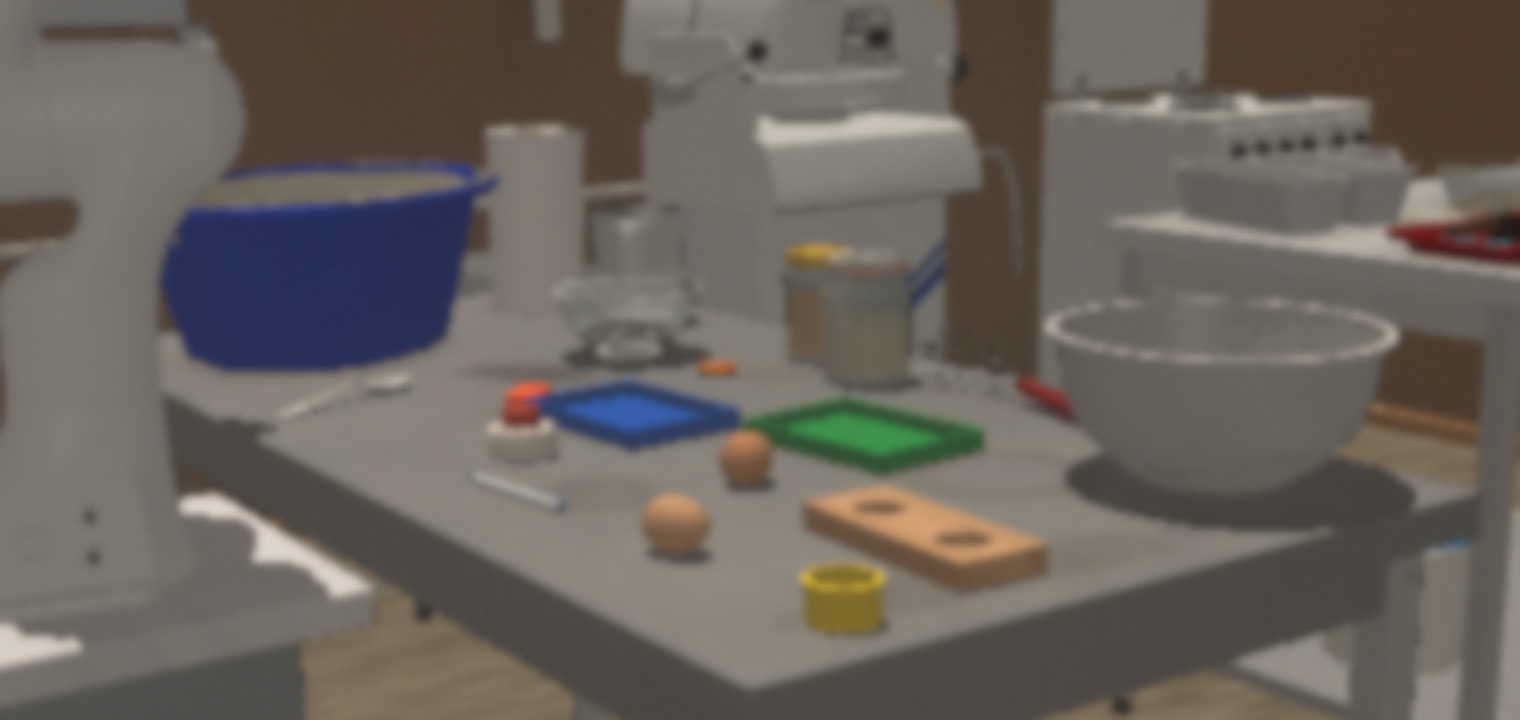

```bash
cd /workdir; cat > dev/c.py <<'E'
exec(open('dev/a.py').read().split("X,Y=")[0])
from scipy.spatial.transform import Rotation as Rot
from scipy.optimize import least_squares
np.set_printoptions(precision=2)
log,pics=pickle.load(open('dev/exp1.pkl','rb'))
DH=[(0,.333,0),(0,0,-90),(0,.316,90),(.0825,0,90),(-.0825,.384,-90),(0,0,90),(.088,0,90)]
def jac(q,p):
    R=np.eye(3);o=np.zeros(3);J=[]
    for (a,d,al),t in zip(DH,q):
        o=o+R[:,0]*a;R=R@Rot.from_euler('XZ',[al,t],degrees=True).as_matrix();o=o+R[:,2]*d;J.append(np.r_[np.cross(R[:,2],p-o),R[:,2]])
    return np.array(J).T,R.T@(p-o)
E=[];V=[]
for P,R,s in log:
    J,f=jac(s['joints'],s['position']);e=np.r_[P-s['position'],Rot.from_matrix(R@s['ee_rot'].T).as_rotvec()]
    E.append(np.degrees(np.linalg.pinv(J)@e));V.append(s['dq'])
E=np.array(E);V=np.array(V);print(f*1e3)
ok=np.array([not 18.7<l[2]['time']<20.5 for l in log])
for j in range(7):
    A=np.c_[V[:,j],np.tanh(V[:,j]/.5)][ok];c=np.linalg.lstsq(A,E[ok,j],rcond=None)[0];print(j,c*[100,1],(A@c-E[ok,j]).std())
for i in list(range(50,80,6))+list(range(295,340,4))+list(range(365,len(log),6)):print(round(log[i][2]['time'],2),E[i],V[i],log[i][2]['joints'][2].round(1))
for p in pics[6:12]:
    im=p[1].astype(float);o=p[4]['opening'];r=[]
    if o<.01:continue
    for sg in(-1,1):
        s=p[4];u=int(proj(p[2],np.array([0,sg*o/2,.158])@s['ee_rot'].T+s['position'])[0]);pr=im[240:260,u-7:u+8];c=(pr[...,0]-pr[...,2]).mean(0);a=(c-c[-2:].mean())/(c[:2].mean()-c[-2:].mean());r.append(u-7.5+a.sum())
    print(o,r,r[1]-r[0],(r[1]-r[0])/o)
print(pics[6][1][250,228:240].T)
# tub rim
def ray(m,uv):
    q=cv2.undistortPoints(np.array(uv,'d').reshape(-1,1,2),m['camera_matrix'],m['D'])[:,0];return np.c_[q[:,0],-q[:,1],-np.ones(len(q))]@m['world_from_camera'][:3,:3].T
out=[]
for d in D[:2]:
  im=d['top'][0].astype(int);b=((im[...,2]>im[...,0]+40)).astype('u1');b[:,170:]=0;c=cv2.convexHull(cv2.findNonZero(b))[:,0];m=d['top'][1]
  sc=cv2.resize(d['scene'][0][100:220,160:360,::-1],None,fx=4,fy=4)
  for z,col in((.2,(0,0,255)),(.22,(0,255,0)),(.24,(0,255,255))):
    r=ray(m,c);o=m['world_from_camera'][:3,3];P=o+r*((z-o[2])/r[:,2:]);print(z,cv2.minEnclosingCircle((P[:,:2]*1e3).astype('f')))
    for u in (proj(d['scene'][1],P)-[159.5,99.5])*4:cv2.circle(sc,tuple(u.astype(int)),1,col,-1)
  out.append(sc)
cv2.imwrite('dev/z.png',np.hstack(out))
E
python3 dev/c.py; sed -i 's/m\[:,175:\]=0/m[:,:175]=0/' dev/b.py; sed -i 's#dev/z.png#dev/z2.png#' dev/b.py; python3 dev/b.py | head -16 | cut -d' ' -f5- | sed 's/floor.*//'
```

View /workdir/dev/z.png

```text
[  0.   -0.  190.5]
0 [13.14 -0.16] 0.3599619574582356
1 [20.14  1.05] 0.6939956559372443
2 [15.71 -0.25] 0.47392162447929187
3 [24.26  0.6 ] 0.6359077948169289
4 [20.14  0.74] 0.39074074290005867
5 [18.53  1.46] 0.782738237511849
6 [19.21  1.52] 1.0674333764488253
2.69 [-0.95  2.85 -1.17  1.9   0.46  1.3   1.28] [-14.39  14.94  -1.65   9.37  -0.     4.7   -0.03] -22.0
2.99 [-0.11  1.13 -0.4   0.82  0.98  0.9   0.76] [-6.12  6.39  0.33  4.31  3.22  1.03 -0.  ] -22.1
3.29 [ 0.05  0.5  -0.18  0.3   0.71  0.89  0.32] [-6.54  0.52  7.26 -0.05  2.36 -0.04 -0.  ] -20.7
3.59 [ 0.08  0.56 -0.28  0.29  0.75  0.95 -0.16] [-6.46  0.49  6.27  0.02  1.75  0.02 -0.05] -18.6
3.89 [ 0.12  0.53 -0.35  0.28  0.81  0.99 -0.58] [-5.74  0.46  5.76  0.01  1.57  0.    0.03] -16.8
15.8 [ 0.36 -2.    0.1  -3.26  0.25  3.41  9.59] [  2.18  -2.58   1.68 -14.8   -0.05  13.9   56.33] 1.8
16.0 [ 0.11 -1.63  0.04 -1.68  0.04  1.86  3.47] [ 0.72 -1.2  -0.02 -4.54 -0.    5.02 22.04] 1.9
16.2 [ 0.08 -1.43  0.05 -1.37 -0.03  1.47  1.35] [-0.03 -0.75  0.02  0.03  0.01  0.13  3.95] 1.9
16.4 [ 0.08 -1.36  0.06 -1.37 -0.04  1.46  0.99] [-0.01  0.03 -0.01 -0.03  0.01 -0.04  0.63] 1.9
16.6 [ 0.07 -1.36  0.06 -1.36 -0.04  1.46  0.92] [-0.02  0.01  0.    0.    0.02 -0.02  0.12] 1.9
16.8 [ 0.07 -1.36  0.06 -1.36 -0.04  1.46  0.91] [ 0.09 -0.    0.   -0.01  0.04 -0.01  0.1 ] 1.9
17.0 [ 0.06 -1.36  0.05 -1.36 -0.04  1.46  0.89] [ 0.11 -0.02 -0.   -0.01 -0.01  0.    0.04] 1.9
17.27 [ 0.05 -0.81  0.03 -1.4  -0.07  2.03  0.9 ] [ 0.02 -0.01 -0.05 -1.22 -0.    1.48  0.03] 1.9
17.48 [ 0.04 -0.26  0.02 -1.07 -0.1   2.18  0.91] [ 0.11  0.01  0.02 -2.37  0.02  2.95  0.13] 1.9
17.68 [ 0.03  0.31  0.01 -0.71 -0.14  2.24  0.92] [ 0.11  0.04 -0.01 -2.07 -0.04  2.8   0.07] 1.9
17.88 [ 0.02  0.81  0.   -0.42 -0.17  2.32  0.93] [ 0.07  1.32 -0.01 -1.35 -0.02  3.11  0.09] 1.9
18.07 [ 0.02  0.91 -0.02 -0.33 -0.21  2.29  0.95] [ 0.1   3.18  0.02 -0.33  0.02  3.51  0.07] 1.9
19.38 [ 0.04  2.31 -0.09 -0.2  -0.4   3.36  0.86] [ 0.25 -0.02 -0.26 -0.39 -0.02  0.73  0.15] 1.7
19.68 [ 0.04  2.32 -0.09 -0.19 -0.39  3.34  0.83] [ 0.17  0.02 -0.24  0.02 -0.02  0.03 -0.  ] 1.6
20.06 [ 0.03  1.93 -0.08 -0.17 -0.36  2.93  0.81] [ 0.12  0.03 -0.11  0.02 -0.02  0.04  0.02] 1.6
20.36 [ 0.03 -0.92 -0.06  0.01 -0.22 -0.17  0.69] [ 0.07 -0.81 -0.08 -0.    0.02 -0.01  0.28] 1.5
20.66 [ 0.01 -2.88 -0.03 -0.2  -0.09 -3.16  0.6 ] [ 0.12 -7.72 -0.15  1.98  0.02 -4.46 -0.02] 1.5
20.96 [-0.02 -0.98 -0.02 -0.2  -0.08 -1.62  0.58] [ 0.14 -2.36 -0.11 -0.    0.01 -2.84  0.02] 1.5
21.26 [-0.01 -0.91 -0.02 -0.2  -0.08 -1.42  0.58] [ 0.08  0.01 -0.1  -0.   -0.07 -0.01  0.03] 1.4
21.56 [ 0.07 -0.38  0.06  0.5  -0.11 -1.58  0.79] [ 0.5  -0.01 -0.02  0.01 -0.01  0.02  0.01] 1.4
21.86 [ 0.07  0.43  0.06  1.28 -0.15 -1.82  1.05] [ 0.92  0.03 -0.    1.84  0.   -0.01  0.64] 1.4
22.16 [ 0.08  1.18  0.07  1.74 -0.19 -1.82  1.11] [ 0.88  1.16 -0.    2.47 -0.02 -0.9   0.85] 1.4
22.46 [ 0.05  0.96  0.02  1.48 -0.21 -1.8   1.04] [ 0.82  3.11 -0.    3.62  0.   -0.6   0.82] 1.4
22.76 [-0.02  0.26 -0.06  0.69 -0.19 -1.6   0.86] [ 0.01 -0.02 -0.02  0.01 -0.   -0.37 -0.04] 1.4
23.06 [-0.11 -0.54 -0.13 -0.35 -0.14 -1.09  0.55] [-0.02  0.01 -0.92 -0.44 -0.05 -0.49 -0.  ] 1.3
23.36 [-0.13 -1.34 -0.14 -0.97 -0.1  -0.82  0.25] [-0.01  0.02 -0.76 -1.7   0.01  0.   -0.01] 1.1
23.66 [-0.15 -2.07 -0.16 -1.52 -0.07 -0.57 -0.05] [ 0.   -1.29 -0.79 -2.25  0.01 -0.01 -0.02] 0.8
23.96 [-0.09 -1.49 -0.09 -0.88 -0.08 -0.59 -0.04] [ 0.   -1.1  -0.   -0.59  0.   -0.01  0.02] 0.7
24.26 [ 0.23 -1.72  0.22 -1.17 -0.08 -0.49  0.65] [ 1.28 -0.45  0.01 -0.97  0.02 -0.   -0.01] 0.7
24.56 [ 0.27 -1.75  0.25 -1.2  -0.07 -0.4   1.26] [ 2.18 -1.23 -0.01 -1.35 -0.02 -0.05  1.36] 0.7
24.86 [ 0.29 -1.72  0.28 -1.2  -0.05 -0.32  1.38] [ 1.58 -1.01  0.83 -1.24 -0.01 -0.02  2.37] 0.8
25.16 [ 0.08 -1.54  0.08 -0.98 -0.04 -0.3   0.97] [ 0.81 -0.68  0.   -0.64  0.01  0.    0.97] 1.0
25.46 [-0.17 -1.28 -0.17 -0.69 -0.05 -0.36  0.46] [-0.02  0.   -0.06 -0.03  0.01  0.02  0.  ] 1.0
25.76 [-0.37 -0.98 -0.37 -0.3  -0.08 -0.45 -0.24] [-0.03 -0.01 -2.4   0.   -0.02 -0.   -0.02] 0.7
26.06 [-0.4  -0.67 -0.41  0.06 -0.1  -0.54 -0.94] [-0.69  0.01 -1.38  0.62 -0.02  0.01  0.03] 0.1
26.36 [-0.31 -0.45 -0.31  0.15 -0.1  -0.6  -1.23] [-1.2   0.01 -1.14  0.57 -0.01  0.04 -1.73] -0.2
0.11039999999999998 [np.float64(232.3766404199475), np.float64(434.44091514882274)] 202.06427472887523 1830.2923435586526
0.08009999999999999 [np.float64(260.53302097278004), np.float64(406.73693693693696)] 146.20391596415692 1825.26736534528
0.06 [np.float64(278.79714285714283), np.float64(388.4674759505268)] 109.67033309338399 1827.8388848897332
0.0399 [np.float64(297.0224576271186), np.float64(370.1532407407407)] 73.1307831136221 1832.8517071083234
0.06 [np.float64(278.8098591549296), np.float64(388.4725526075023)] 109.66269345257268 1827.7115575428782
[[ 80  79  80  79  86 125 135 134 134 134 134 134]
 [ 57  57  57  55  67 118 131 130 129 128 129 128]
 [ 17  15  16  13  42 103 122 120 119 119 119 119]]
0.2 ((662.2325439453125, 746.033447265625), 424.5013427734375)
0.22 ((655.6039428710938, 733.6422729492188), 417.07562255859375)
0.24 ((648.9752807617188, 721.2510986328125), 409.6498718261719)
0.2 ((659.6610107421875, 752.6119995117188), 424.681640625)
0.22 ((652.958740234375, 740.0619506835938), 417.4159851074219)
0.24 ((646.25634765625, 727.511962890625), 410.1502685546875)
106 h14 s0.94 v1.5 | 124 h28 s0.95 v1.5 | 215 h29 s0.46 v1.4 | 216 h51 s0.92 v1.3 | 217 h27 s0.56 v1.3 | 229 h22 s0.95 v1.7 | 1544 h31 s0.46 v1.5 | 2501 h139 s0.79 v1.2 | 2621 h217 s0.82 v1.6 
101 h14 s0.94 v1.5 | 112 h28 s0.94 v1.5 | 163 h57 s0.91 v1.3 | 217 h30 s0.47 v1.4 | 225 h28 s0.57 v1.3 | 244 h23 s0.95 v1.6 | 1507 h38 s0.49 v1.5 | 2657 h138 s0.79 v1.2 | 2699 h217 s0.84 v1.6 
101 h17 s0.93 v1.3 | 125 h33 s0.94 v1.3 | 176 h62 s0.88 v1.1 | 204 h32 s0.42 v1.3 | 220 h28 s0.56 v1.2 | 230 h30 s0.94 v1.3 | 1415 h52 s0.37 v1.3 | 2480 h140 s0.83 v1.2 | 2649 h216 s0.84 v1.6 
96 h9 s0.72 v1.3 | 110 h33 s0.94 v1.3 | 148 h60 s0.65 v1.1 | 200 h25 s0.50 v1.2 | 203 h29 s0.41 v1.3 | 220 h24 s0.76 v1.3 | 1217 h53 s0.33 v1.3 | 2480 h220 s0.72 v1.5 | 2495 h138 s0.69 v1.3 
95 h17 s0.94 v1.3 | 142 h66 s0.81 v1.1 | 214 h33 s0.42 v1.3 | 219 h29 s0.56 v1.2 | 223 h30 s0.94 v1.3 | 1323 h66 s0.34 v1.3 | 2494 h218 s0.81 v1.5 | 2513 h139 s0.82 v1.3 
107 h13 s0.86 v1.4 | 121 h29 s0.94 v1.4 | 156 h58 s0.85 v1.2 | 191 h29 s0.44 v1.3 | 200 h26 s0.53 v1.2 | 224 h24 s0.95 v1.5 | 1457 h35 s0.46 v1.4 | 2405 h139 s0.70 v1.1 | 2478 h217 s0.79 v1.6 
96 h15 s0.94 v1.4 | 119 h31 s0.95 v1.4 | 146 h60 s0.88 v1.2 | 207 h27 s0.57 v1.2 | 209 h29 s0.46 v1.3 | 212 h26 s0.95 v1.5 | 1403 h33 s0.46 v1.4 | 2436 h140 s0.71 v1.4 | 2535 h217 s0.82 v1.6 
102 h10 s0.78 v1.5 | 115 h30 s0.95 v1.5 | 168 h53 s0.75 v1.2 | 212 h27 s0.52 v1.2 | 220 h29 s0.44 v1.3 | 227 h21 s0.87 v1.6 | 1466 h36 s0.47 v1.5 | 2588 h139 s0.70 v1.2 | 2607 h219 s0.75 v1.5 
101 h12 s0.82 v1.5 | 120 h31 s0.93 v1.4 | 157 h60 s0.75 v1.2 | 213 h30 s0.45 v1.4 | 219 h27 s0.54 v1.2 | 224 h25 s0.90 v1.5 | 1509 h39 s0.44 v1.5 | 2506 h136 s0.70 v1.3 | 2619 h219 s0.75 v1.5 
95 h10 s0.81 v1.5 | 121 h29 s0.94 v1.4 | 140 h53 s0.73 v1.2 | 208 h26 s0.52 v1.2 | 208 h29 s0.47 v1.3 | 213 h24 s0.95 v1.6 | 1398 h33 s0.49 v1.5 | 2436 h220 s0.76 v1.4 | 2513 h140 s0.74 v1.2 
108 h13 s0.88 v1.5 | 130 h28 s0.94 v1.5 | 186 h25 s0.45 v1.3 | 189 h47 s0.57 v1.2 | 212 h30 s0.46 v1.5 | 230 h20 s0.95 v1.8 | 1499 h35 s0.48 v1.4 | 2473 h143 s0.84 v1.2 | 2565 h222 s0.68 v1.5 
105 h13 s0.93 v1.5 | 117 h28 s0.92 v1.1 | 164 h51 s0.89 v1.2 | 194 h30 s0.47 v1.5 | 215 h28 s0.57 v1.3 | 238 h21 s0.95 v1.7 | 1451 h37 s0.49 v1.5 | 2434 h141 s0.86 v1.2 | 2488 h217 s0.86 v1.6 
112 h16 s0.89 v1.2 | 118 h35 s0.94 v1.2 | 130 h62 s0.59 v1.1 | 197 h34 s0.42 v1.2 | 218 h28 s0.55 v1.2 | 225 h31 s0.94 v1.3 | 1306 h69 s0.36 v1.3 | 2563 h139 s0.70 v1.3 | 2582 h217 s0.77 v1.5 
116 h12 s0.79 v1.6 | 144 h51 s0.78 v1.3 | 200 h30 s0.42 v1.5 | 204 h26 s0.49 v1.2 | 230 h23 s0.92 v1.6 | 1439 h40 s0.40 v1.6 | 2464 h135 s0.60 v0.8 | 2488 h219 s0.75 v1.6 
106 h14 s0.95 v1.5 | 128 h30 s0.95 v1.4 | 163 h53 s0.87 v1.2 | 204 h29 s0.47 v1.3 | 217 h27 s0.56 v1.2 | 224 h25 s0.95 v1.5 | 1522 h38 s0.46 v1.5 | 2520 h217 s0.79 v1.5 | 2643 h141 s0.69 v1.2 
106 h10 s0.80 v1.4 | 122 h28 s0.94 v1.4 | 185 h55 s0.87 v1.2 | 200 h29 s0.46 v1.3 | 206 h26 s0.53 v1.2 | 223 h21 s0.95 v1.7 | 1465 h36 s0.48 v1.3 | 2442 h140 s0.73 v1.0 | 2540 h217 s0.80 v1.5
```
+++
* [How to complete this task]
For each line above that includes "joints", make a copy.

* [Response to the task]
    J,f=jac(s['joints'],s['position']);e=np.r_[P-s['position'],Rot.from_matrix(R@s['ee_rot'].T).as_rotvec()]
for i in list(range(50,80,6))+list(range(295,340,4))+list(range(365,len(log),6)):print(round(log[i][2]['time'],2),E[i],V[i],log[i][2]['joints'][2].round(1))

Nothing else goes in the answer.